El artículo 5 de la Ley 22/2011, de 28 de julio, de residuos y suelos contaminados, establece que por orden del MAPAMA se podrán establecer los criterios específicos que determinados tipos de residuos, que hayan sido sometidos a una operación de valorización, incluido el reciclado, deberán cumplir para que puedan dejar de ser considerados como residuos, a los efectos de lo dispuesto en la citada Ley y siempre que se cumplan las siguientes condiciones:

  1. Que las sustancias u objetos resultantes se usen habitualmente para finalidades específicas;
  2. que exista un mercado o una demanda para dichas sustancias u objetos;
  3. que las sustancias u objetos resultantes cumplan los requisitos técnicos para finalidades específicas, la legislación existente y las normas aplicables a los productos; y
  4. que el uso de la sustancia u objeto resultante no genere impactos adversos para el medio ambiente o la salud.

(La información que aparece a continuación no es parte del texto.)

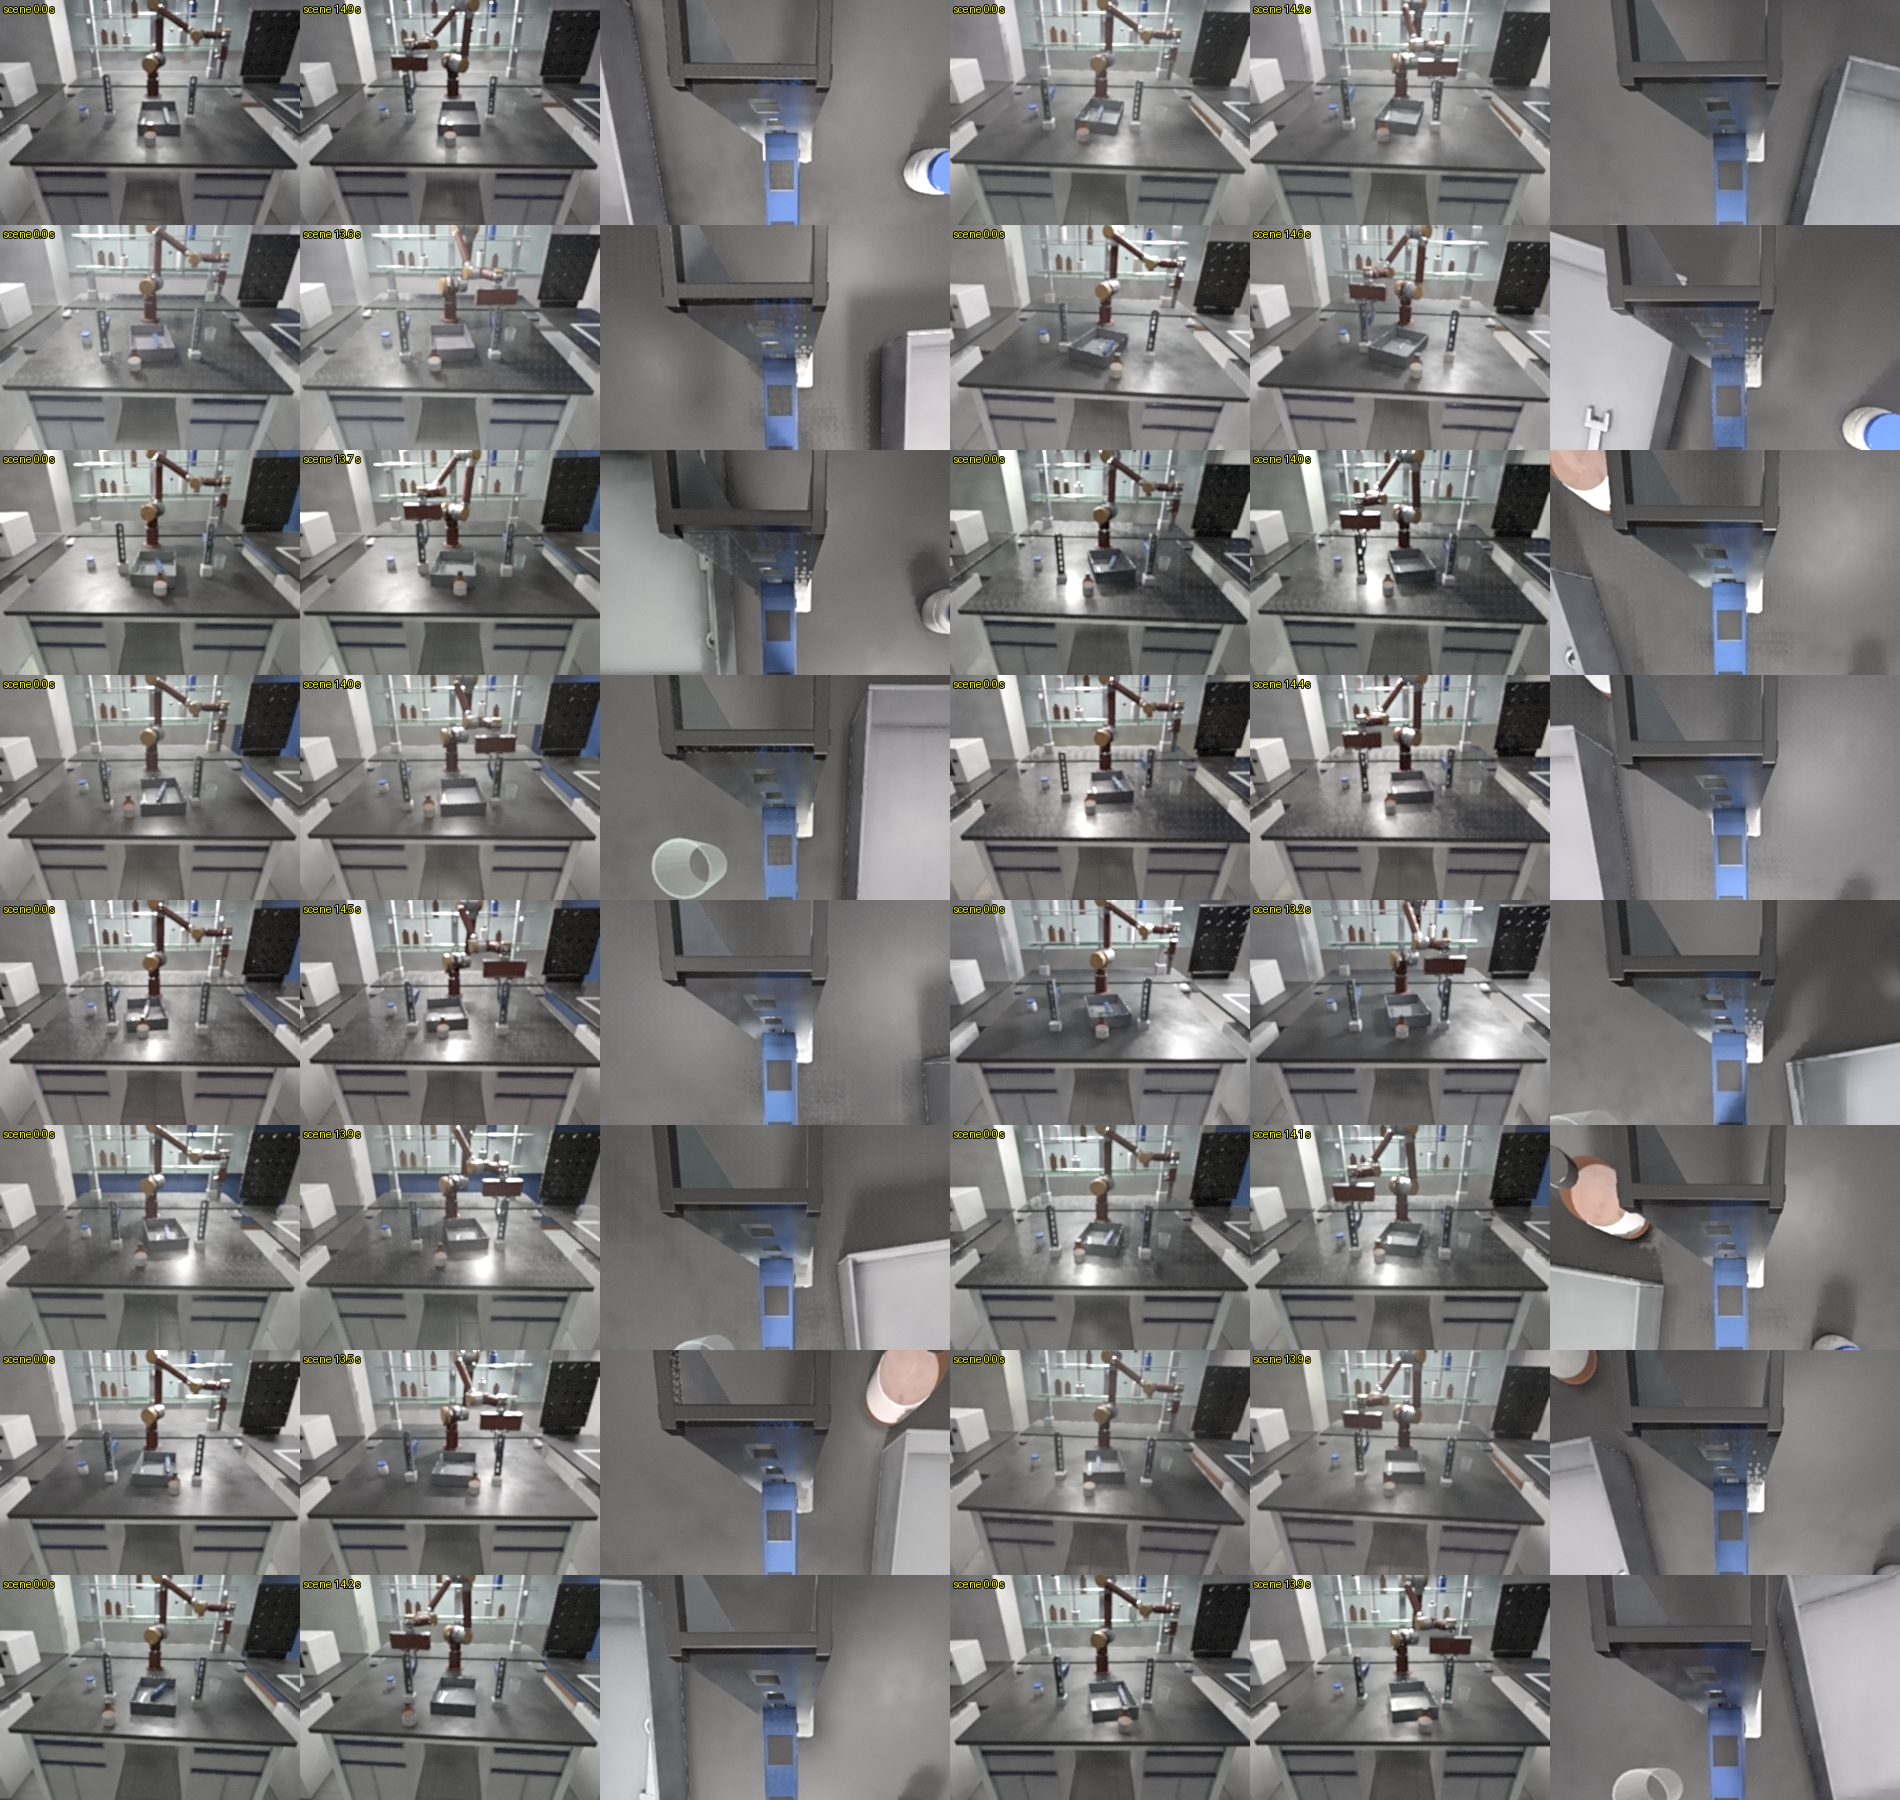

España es uno de los principales productores de biodiésel de la Unión Europea, si bien su capacidad instalada es muy superior a su producción real. Existe un marco normativo comunitario y español para promover de forma prioritaria los biocarburantes de segunda generación entre los que encuentra el biodiésel (FAME) obtenido a partir de residuos y en particular de aceites de cocina usados y de grasas animales. El biodiésel de este origen reduce más las emisiones de gases de efecto invernadero y tiene un bajo impacto por cambio indirecto de uso del suelo respecto al biodiésel proveniente de aceites vírgenes.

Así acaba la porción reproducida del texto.